为了提高抑爆剂抑制效率，本项目制备了二茂铁复合粉体，并评价了抑制瓦斯爆炸的效率。结合粉体表征，探讨了复合粉体的抑爆机理。结果表明，少量二茂铁的复合使得二茂铁/碳化硅复合粉体具备部分气相催化化学抑制作用，FeO等中间产物进入⋅H 和⋅OH 的消耗循环中，相比较纯碳化硅其抑制效果大幅度提升。15%:85%为二茂铁/碳化硅复合粉体临界抑爆复合配比，低于该配比的复合粉体抑制作用较小，高于该配比的复合粉体抑制效果大大增强，且在高浓度范围（320g/m3）内其相互之间超压抑制效果相差不明显。对于15%:85%二茂铁/碳化硅复合粉体，在最佳抑爆浓度320g/m3处，超压峰值降低率达到55.9%，相比较纯碳化硅提升11.8%，与纯二茂铁仅低2.9%。随着二茂铁配比由10%增至50%，二茂铁与氢氧化铝复合粉体抑制瓦斯爆炸的效率呈增加趋势，以10%:90%复合粉体变化曲线为界限，低于10%:90%复配比例的二茂铁/氢氧化铝复合粉体抑制作用处在单一粉体二茂铁与氢氧化铝粉体之间。. 讨论了泄爆对干粉抑爆的影响，建立了粉体-湍流-抑爆逻辑关联。在中等阻塞比下(φ值在0.4~0.6之间)，粉体抑爆效率最好。

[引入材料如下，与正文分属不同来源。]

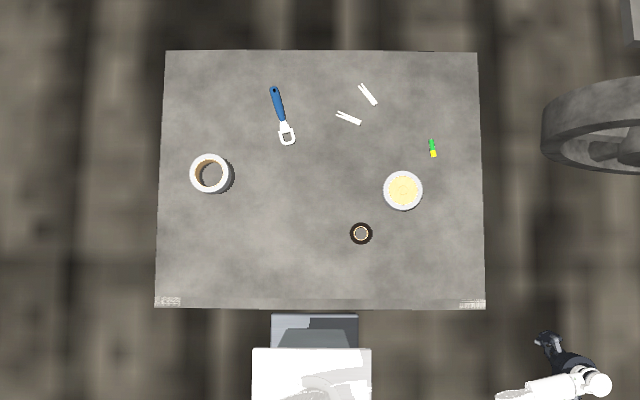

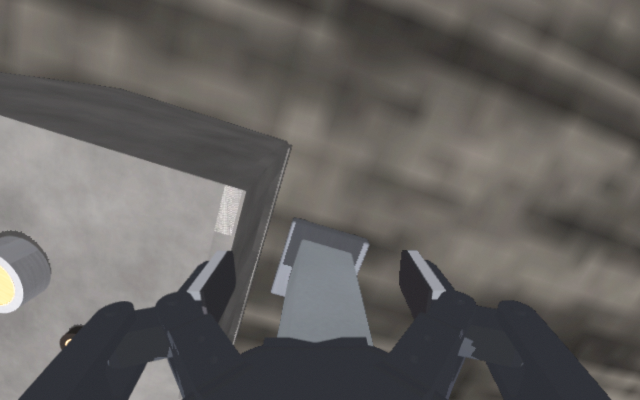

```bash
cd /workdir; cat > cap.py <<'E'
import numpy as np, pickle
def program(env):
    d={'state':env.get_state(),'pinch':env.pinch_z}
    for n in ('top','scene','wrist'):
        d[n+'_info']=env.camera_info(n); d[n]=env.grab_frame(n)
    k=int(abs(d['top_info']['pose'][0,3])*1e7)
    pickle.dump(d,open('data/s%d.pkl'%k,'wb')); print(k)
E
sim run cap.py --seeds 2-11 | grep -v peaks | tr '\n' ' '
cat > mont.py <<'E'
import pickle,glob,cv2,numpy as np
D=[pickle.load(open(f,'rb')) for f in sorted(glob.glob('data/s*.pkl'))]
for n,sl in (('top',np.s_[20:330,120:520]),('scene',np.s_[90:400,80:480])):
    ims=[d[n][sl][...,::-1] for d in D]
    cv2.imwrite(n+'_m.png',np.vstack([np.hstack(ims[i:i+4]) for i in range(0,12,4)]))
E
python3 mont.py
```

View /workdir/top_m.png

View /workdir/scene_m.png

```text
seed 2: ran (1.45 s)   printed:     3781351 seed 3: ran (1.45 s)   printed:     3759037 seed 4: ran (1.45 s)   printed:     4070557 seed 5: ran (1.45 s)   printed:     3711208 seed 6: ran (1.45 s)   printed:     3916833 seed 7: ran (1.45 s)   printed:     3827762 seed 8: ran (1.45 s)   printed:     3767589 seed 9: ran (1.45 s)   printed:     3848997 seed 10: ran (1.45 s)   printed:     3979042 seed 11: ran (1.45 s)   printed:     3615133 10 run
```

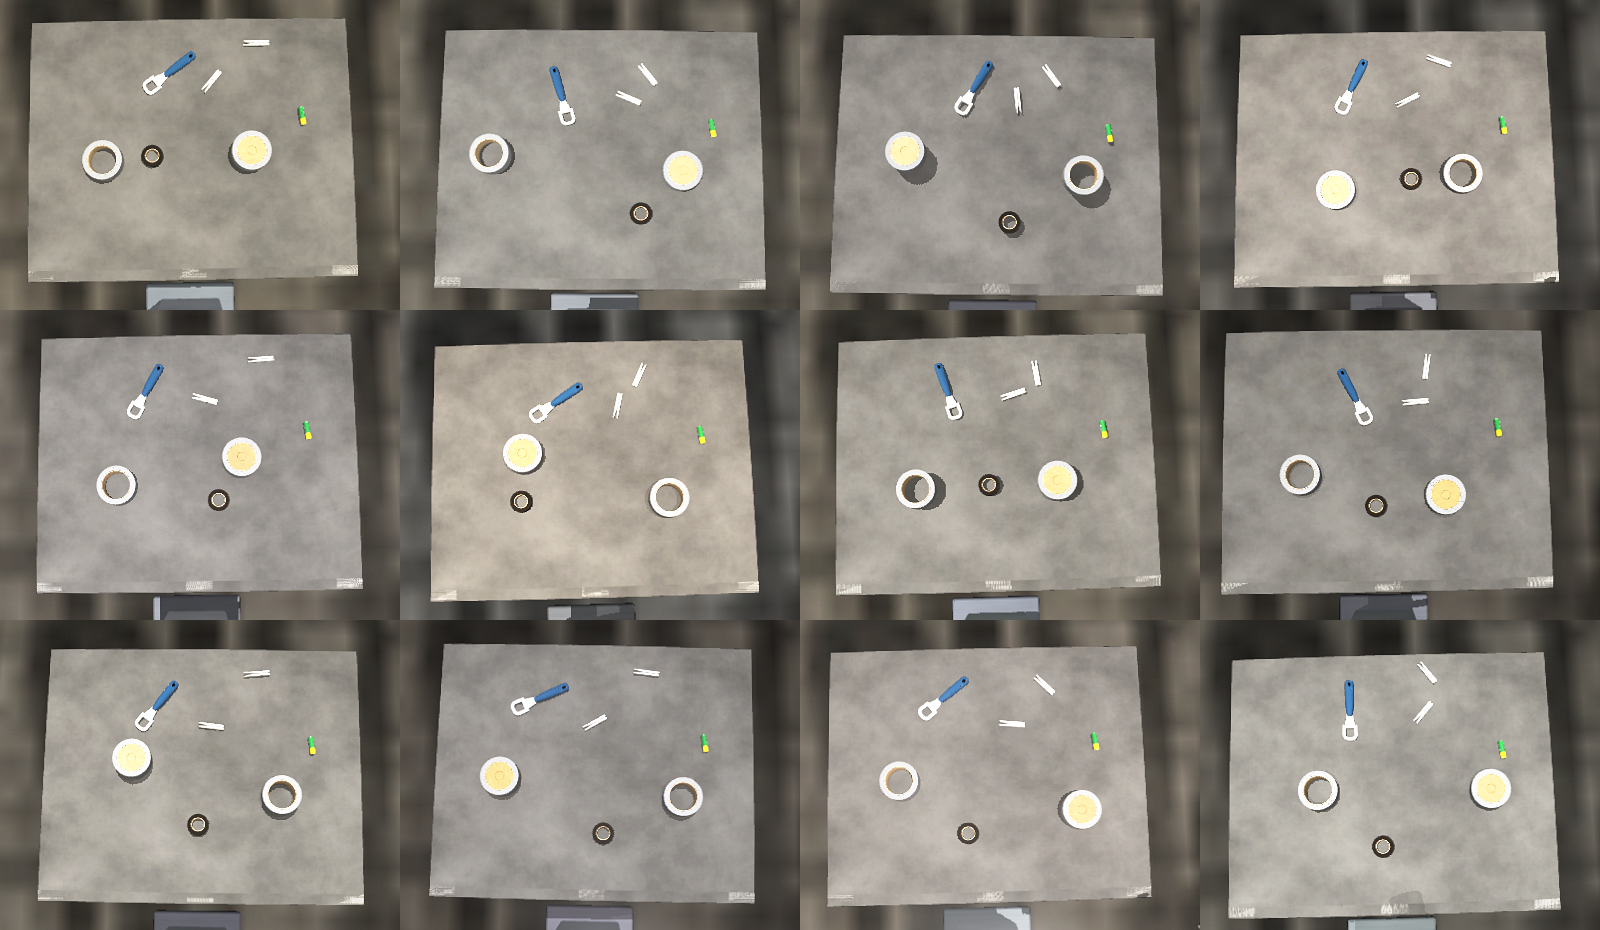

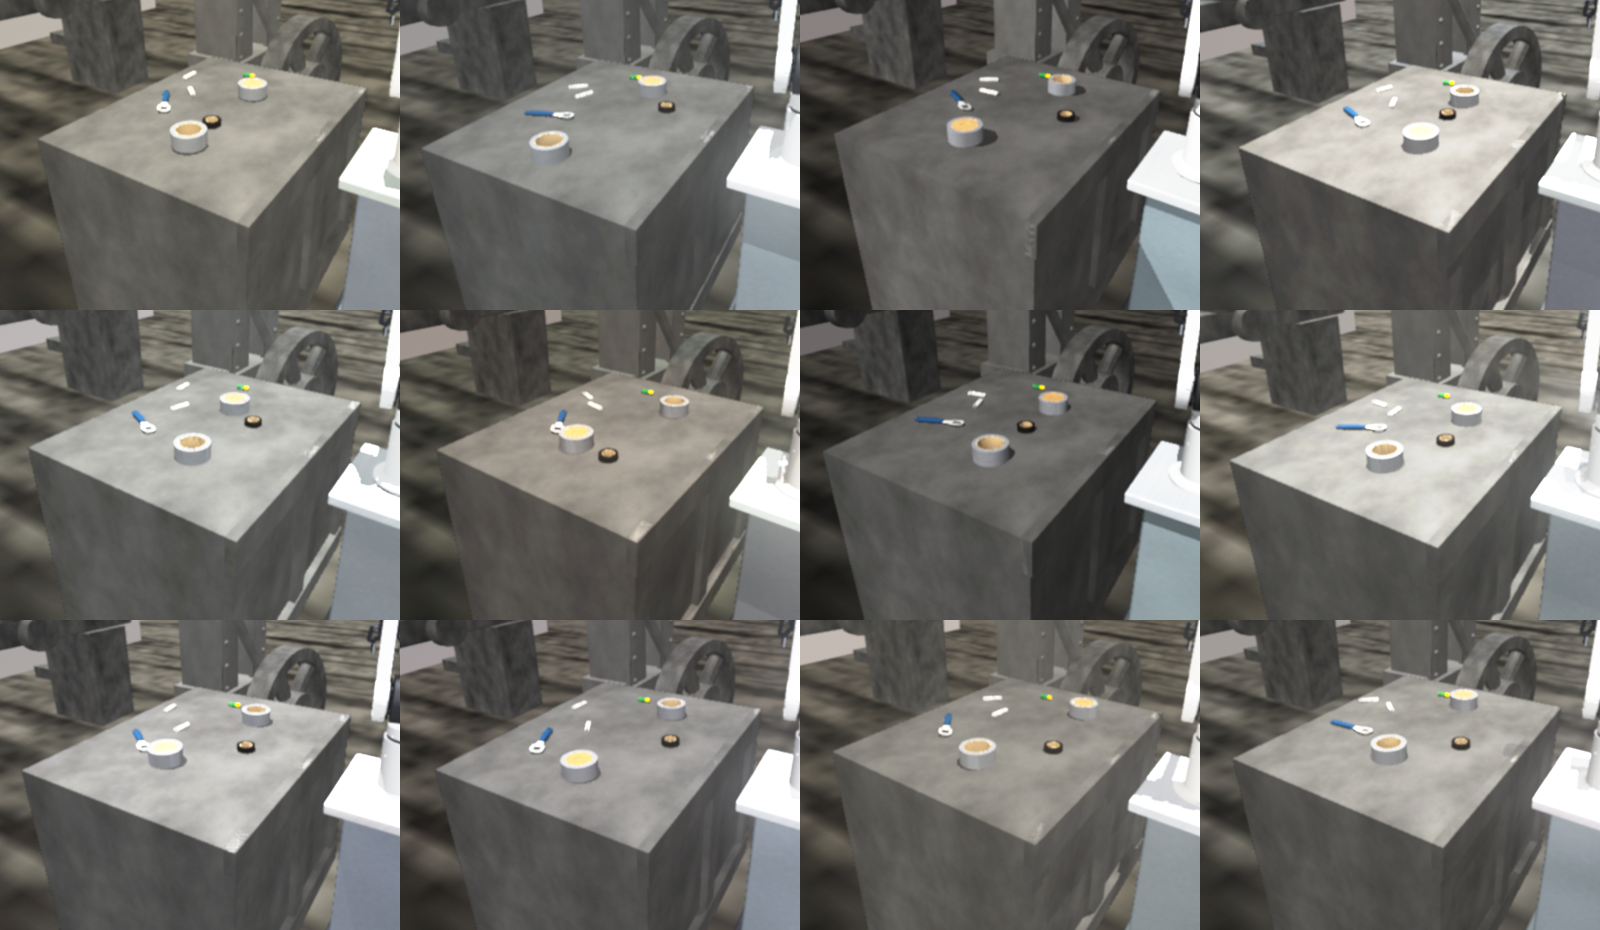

机制是，泄爆面积影响未燃气的湍流状态，干粉-湍流-火焰之间的相互作用控制着干粉抑爆效率。. 发现了抑制瓦斯爆炸的粉体临界直径。相同的表面平均粒径D32或比表面积SSA下粉体分布状态可能不同，导致不同的抑爆效率。不能仅以D32评价粉体性能，也应考虑粉体的粒径分布。粉体中小颗粒粉体所占的比例越高，粉体的抑爆效果越好。基于“小颗粒控制着抑爆效率”这一，获得了粉体临界直径（NaHCO3的临界直径dc=31.1μm）。. 提出了干粉抑爆“浓度效应”新解释。假想干粉颗粒的热分解行为类似于可燃液滴的蒸发行为，将干粉颗粒云的热分解划分为单颗粒分解模式和颗粒云外鞘分解模式。在低浓度下，干粉云更接近单颗粒分解模式，抑爆效率更好；在高浓度下，干粉云向颗粒云外鞘分解模式过渡，抑爆效率变差。